The final sentences are mostly vacuous, or just a lie.  Sure there are terrorists who act in other causes than Islamic ones, but a large number of terrorists act in name of Islam.  That terrorism clearly does have a religion, and other adherents of that religion have been too ready to make excuses for those terrorist acts, or to run one line to Western media  and do-gooding officials, and another in their own communities.  And does humanity have a religion?  Well, maybe not, but recall that our country was built by those influenced over hundreds of years by one whose path to redemption led through his own sacrificial death on the cross, and who commanded Peter to put down his sword.  Contrast that to the example of Muhammed the warrior.  Christianity was founded in divine self-sacrifice.  Islam in aggressive war.

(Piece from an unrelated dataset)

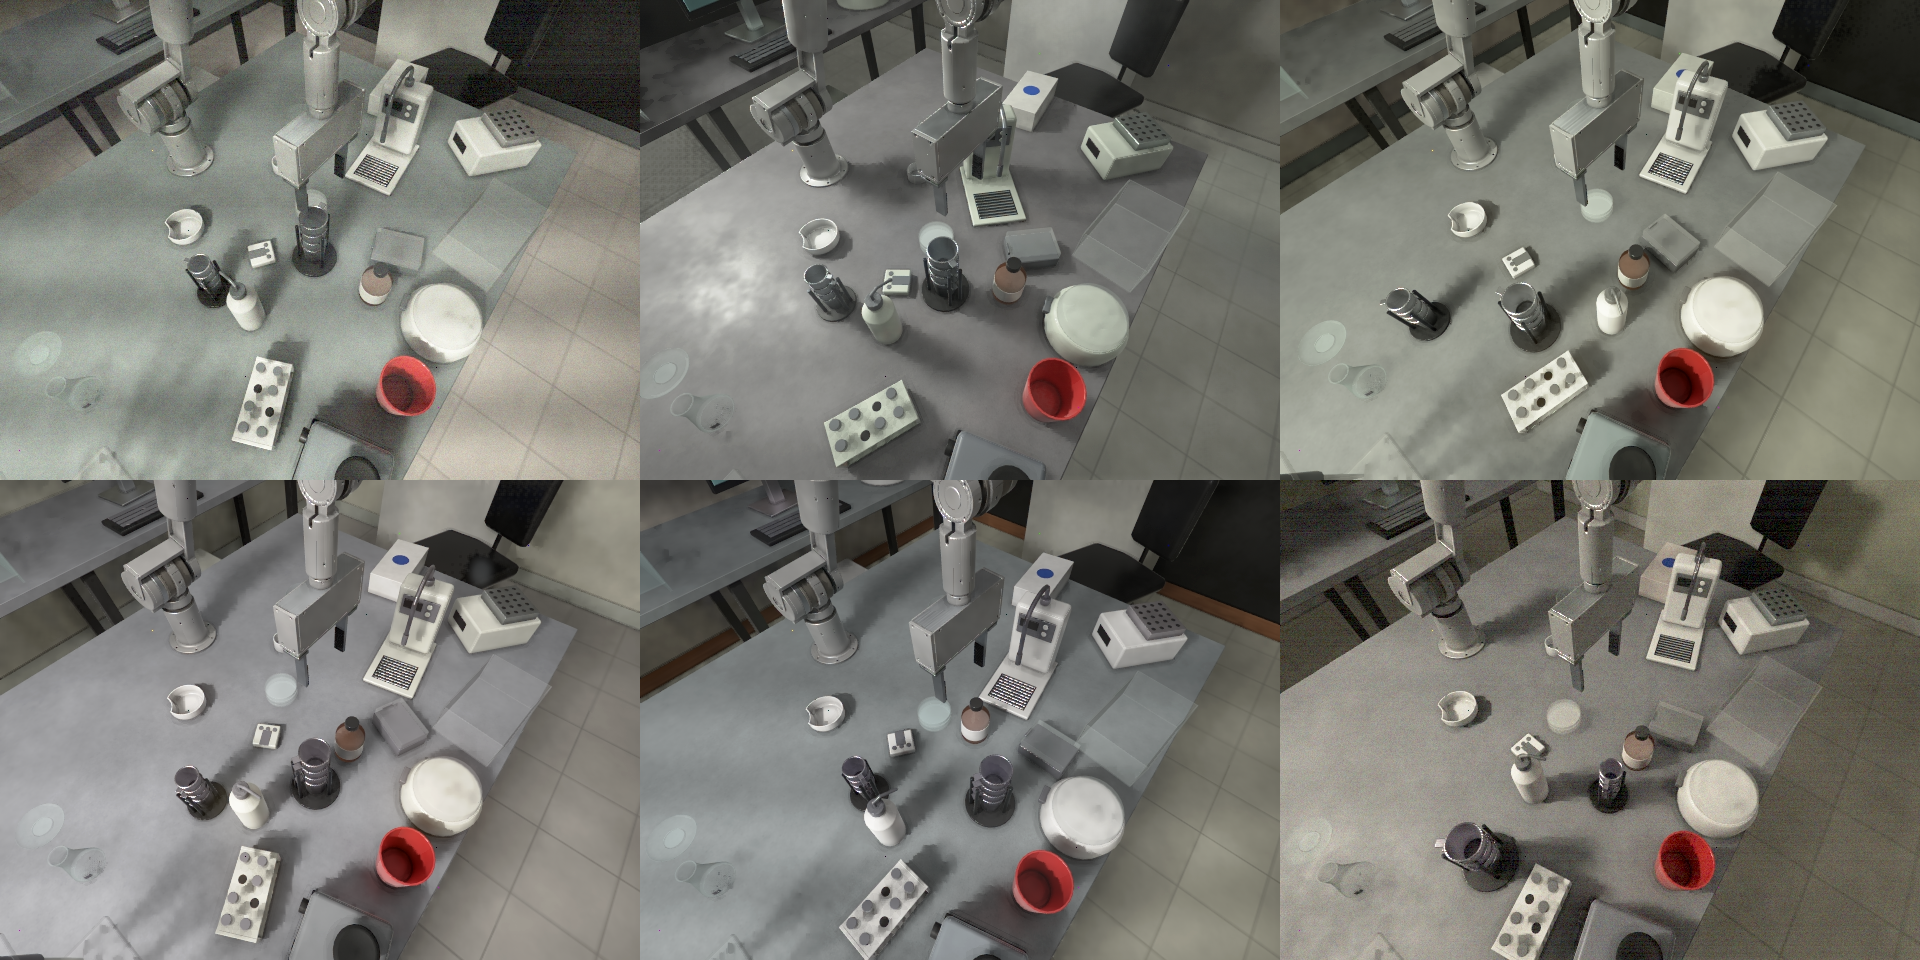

None of this is to suggest that Christian communities and people have been without fault, either now or in the past.  People have done evil, and will no doubt do so again, claiming the warrant of Christ and the gospel for their actions.  Should, heaven forbid, some terrorist group claiming to be Christians launch similar attacks in the capital of a majority Islamic country –  in what would, after all, be an isolated event not part of an established pattern of behaviour –  I would hope and expect much stronger, consistent, and uncompromising statements than what we have from the Islamic Federation this weekend.

Dame Susan seems both naïve and dangerous; perhaps even a threat to true religion.  Serious religion makes serious and exclusive claims.    It matters, both now and in the age to come.   But Dame Susan, with little serious analysis of Islam or of the geopolitical situation, seems to want us to believe that diverse religions are just some appealingly different outward garments covering common aspirations, values etc.

It is more forcefully, and secularly, expressed than I would, but this column of Mark Steyn’s is a more bracing and realistic take than Dame Susan offers.